I do not have any other family. it is just me and my boys.

despite what happened today, I am calm and rational. but really need to plan my exit from this marriage.

thanks.

OP posts:
needhelp11 · 20/05/2012 17:10

oh, DH does not ear enough to cover our rent (and even if, I doubt he would pay up).

OP posts:
daffydowndilly · 20/05/2012 17:13

Call the police and report the violence.

needhelp11 · 20/05/2012 17:19

seriously, would they do anything? I don't even have a bruise...

OP posts:
needhelp11 · 20/05/2012 17:31

and I would still have to sort out the finances - would really need some advice on that... sorry, a bit stressed and in a mess. he hit me totally unprovoked as I was giving a bath to the DC :(

OP posts:
FringeEvent · 20/05/2012 17:32

Have a look at the Shelter website (housing/homelessness charity), there's LOTS of information here which is applicable to your situation - this page is a good place to start, but take some time to go through the links to any other pages you feel are relevant.

needhelp11 · 20/05/2012 17:33

thanks *fringe"

OP posts:
FringeEvent · 20/05/2012 17:36

Actually, let me also leave you a direct link to this page specifically, as I feel this will answer some of your bigger questions and therefore I don't want you to overlook it while you're browsing.

daffydowndilly · 20/05/2012 17:38

I would. If it was a stranger on the street that did and said those things to you, you would call the police wouldn't you. If nothing else, once you do I can't see it would be anything but helpful to have a record of what happened to you.
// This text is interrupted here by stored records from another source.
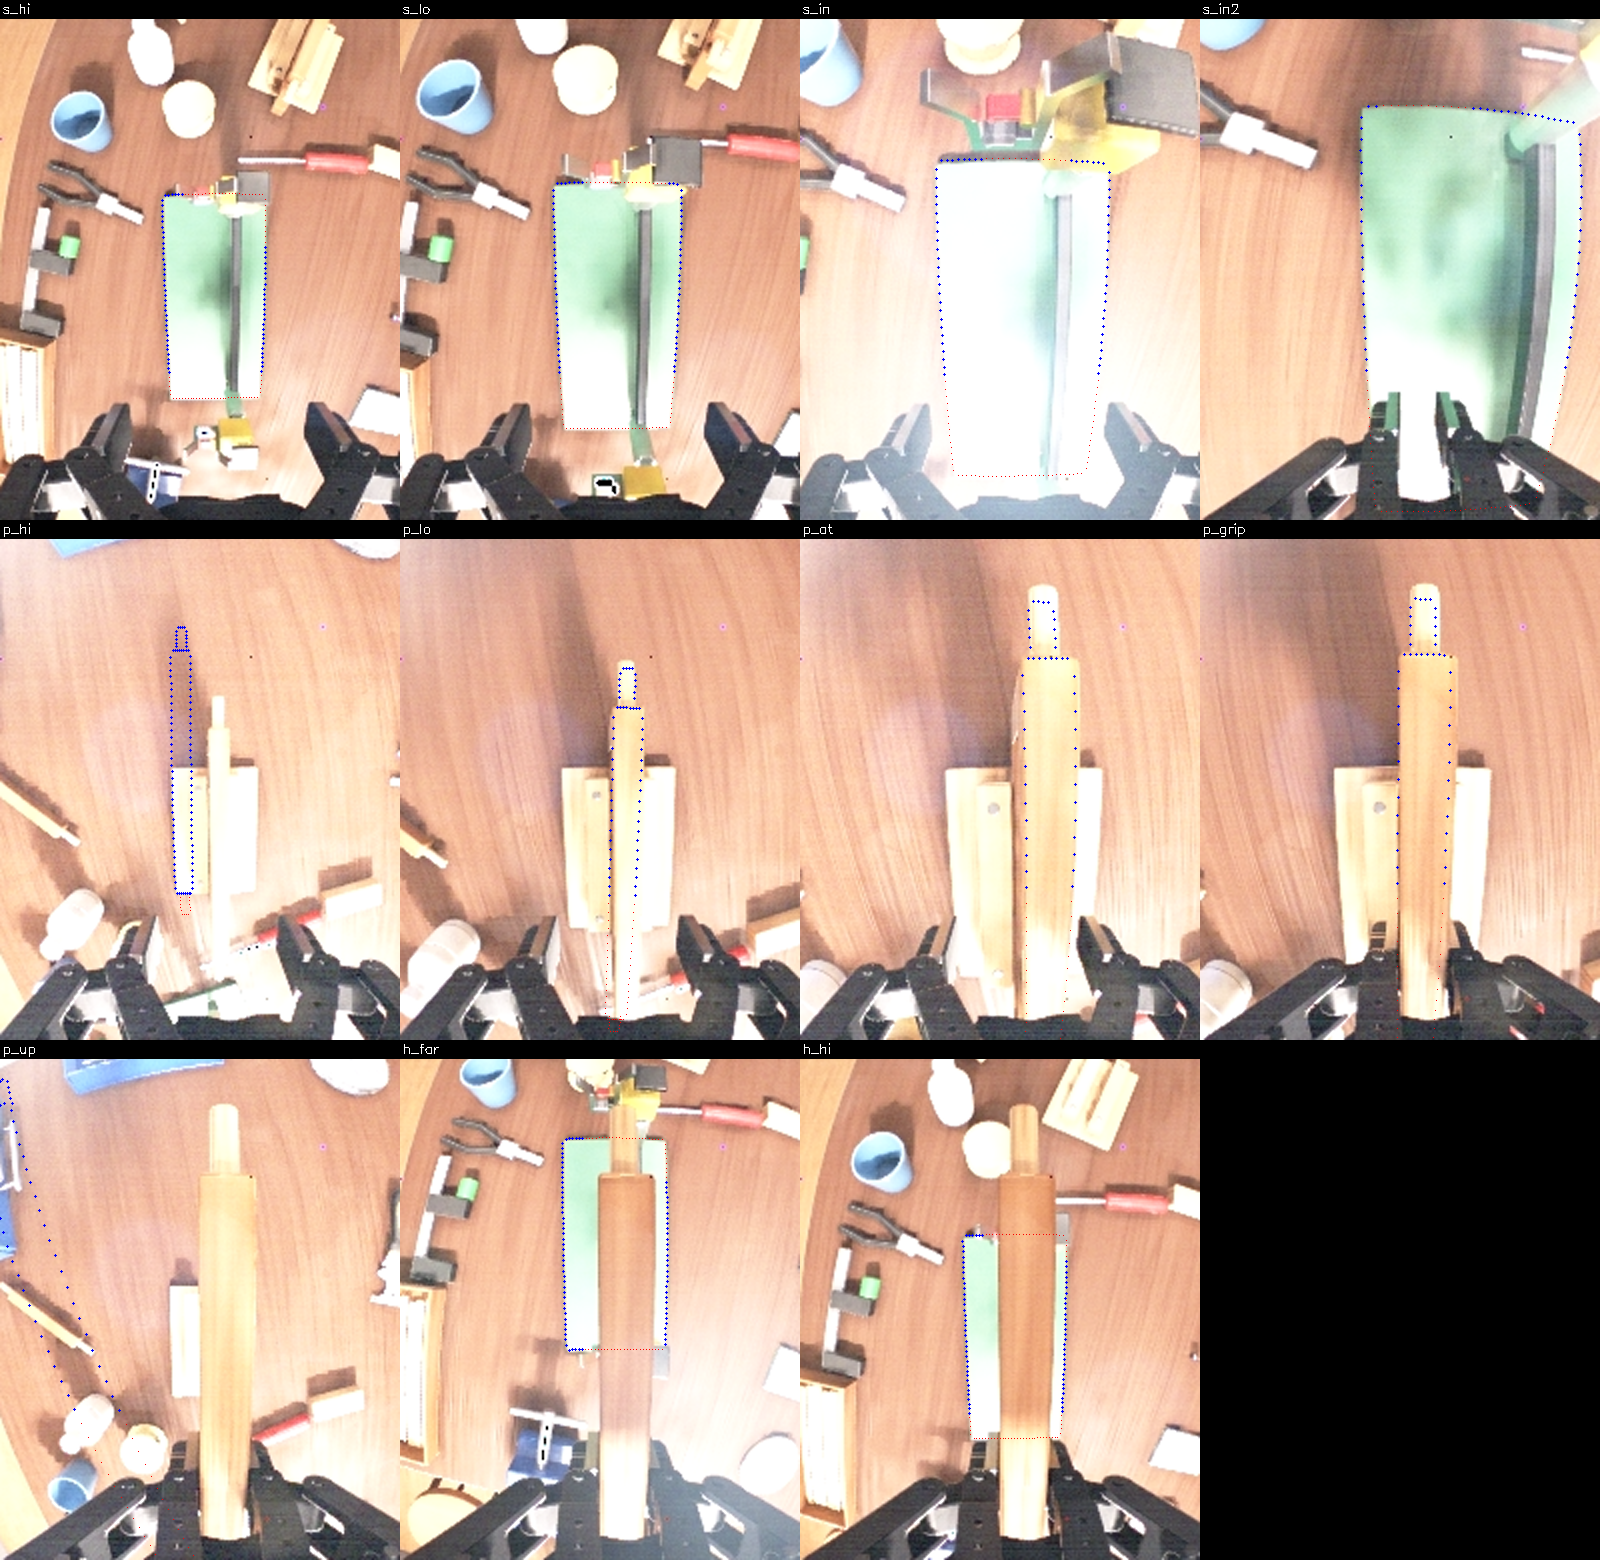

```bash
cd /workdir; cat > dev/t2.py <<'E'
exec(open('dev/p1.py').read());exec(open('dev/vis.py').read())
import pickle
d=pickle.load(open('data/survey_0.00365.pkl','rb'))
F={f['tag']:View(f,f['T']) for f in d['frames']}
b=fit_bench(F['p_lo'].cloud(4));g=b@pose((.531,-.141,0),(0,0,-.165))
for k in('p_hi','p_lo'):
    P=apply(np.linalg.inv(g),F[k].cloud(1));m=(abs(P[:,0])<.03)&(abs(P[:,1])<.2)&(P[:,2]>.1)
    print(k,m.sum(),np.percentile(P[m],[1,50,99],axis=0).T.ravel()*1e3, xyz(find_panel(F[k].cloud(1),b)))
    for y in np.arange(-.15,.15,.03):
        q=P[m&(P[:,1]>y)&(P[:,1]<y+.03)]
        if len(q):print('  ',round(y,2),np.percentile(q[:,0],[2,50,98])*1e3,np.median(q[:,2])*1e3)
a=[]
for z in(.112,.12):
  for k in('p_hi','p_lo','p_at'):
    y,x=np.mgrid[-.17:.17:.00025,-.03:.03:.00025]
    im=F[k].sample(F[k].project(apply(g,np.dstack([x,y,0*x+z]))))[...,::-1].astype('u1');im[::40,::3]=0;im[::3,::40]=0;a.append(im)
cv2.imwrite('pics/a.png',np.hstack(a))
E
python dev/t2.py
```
needhelp11 · 20/05/2012 17:39

thank you!

OP posts:
keepingupwiththejoneses · 20/05/2012 20:12

What your friend has told you is rubbish. If you can not live in your house as you are separated and he lives there then you are entitled to HB, maybe not full HB but a large proportion of it, you will also qualify for TC. Are you claiming DLA for your dc, if so you will need to tell TC at what level they receive they give a supplement based on the level of care element. If you are not claiming, you should be. Contact your local council for more precise details on what you would receive.

needhelp11 · 21/05/2012 07:50

have been told I must not have over £16k savings (i dont) or more that £16k equity in the house (i do) otgerwise you cannot claim HB.

council's benefit advisor has a waiting list of nearly 2 months. have an appointment in july.

OP posts:
springaroundthecorner · 21/05/2012 07:59

OP, I can speak from experience in saying that the Police will be extremely helpful. Call them. You can just do the 101 number and then ask to speak to someone about a domestic violence incident.

You mustnt stay in your situation a second longer than necessary. No one will expect you or DC's to stay in a situation like that.